From AFP...
“Children, create something new!” composer Richard Wagner famously said at the opening of the first-ever Bayreuth Festival in 1876.
While there is no new production at this year’s festival, the 98th edition, which opened on Saturday and runs until August 28, Wagner’s great-granddaughters, Eva Wagner-Pasquier and Katharina Wagner, have come up with a brainchild to make Wagner’s music accessible to a wider and younger audience.
Entitled “Wagner for Kids”, the series is part of the new-look Bayreuth under Eva’s and Katharina’s leadership.
Just three-and-a-half hours before the curtain went up on the world’s oldest and most prestigious summer music festival on Saturday, six-to-10 year olds were treated to their own performance of Wagner’s first mature opera, The Flying Dutchman, in a version made palatable for kids.
The excitement was tangible as around 200 children, and their parents, waited for entry to the premiere on a rehearsal stage next to the Festspielhaus theatre, the opera house built to Wagner’s own designs.
Tickets for all 10 performances were sold out within hours of them going on sale: the children get in for free, while accompanying adults must pay 20 euros.
Author Alexander Busche, director Alvaro Schoeck and conductor Christoph Ulrich Meier have managed to cut The Flying Dutchman, which normally runs for two-and-a-half hours, down to 63 minutes.
And the orchestra has been reduced from about 150 musicians to 19.
An old steersman acts as a narrator, re-telling the story of the Dutch ship captain in search of redemption via a woman’s love.
The costumes of the different characters were designed by the children themselves in a competition launched in schools all over Germany in January.
The project was enthusiastically received by the young audience, and was their first-ever encounter with opera and classical music.
“I really liked it, everything about it.

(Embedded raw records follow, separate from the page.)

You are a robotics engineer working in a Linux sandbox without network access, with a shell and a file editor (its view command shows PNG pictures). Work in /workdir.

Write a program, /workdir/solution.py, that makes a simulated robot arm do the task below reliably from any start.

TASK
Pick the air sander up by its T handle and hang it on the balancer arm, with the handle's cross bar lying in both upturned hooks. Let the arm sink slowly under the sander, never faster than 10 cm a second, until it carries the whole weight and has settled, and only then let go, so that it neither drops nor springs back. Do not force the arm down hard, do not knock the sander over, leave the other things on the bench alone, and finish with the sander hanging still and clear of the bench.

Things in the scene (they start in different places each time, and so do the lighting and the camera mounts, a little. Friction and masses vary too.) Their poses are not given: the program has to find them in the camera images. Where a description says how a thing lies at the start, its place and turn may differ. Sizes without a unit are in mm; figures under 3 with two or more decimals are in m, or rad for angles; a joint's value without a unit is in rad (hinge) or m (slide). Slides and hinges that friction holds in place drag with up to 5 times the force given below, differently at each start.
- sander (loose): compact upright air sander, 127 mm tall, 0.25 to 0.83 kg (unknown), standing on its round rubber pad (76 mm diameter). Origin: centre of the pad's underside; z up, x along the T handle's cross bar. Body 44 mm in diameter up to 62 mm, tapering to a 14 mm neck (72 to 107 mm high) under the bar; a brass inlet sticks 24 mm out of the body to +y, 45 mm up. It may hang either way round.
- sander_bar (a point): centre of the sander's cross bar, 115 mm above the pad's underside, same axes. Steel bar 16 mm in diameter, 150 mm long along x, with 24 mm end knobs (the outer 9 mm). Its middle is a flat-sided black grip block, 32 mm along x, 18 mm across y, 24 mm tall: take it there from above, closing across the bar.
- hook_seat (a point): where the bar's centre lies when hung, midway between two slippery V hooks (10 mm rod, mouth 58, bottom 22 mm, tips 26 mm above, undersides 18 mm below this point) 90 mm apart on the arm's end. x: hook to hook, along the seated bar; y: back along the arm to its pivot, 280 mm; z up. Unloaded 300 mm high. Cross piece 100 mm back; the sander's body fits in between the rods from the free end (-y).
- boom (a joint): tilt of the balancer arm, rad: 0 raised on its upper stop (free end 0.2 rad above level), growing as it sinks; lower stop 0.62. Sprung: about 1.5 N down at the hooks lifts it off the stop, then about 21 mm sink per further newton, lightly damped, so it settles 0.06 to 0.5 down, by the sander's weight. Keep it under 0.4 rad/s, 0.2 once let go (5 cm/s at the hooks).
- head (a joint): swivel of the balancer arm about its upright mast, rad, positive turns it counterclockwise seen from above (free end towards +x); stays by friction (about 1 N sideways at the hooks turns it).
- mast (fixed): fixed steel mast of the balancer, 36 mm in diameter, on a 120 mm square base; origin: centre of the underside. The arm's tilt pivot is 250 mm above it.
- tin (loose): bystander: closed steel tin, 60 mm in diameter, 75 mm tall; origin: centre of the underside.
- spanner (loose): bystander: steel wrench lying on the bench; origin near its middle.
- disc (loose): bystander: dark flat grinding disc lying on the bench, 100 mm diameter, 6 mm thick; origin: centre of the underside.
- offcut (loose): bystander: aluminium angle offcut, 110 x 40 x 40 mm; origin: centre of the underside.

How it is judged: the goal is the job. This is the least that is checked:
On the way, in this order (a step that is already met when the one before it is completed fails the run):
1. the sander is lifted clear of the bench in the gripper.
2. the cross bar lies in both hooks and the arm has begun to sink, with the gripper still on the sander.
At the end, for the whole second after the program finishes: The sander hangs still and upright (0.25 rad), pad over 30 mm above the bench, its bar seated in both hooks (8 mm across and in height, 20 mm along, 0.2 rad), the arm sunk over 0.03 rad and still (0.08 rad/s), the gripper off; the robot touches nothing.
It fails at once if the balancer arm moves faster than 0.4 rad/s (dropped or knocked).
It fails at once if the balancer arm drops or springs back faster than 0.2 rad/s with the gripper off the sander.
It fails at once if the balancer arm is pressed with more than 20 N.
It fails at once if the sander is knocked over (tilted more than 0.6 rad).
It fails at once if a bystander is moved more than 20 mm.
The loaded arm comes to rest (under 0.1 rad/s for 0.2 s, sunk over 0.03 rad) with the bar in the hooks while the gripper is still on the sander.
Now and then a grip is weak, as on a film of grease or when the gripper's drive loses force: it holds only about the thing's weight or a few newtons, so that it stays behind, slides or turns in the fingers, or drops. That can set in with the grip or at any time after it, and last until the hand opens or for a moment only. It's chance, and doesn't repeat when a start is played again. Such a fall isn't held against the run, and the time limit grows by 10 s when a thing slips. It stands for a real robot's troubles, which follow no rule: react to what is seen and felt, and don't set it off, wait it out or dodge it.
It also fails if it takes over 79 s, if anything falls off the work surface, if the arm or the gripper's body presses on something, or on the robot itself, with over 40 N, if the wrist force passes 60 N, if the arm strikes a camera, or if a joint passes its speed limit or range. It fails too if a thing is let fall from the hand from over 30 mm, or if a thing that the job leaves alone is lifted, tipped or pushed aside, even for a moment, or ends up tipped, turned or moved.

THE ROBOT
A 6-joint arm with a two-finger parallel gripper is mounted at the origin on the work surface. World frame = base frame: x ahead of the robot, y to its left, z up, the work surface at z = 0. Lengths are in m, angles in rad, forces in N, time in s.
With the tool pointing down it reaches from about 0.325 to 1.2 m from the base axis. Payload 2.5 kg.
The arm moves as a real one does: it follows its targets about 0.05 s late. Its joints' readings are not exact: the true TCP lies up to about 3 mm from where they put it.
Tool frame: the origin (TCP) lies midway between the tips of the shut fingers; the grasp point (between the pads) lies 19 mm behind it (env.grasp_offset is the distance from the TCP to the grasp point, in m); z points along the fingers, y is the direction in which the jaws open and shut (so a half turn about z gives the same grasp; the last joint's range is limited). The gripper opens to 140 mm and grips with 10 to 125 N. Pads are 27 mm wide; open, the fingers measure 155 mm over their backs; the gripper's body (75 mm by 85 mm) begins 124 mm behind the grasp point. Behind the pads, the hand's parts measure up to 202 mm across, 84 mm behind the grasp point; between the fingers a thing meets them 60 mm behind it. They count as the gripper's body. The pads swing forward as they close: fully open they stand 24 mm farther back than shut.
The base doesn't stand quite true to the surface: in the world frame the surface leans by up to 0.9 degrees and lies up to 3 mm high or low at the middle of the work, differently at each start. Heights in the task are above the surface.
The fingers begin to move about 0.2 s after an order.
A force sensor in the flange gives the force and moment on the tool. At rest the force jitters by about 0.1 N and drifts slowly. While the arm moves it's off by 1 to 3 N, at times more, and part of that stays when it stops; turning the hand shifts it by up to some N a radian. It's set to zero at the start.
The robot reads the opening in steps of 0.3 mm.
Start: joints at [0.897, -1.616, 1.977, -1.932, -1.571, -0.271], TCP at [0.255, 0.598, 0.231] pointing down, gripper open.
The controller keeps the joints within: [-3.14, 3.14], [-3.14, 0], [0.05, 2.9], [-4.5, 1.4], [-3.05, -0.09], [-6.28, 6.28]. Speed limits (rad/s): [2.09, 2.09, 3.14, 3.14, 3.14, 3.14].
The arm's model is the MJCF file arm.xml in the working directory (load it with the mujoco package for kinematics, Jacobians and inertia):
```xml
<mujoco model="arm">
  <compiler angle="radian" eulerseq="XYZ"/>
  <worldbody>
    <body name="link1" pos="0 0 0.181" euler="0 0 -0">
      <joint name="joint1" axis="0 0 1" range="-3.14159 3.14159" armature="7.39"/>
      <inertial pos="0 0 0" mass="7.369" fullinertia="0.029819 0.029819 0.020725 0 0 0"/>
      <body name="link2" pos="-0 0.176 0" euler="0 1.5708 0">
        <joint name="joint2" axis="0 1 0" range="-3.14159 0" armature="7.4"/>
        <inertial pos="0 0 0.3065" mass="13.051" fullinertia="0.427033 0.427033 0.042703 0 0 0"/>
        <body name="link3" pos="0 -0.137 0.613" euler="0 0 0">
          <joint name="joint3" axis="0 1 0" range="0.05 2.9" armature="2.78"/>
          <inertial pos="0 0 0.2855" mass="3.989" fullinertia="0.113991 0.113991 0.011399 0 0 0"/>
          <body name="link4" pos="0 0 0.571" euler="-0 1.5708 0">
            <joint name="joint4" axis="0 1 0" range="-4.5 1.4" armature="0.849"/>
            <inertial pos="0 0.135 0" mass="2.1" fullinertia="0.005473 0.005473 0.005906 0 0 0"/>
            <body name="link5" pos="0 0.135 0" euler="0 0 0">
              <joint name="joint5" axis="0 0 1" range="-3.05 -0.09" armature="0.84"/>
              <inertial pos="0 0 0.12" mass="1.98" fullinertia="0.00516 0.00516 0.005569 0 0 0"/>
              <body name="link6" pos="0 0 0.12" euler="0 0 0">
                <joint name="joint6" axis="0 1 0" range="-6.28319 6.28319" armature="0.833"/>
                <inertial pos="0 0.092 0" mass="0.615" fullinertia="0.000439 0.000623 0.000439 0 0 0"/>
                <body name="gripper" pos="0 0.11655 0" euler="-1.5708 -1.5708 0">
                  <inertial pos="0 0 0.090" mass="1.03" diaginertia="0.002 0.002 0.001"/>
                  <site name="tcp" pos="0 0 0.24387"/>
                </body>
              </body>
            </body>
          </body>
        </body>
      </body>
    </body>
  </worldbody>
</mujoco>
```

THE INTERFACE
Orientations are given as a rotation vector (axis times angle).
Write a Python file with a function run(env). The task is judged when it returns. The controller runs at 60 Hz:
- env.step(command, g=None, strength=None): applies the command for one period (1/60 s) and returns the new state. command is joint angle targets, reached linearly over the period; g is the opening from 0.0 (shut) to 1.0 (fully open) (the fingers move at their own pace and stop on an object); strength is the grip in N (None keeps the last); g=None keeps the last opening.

It was great fun,” said 12-year-old Andreas. “The sets were good and you could really follow what was going on.”
Timo, seven, said he particularly liked the sailors’ chorus, while Markus, eight, said he enjoyed the music.
Katharina Wagner, 31, said the aim was to make the series a permanent fixture on Bayreuth’s Green Hill.
The swashbuckling story of The Flying Dutchman means the opera lends itself more easily to a children-friendly version. But that could prove more difficult with Wagner’s later and more complex works such as Tristan and Isolde or Parsifal, Wagner conceded.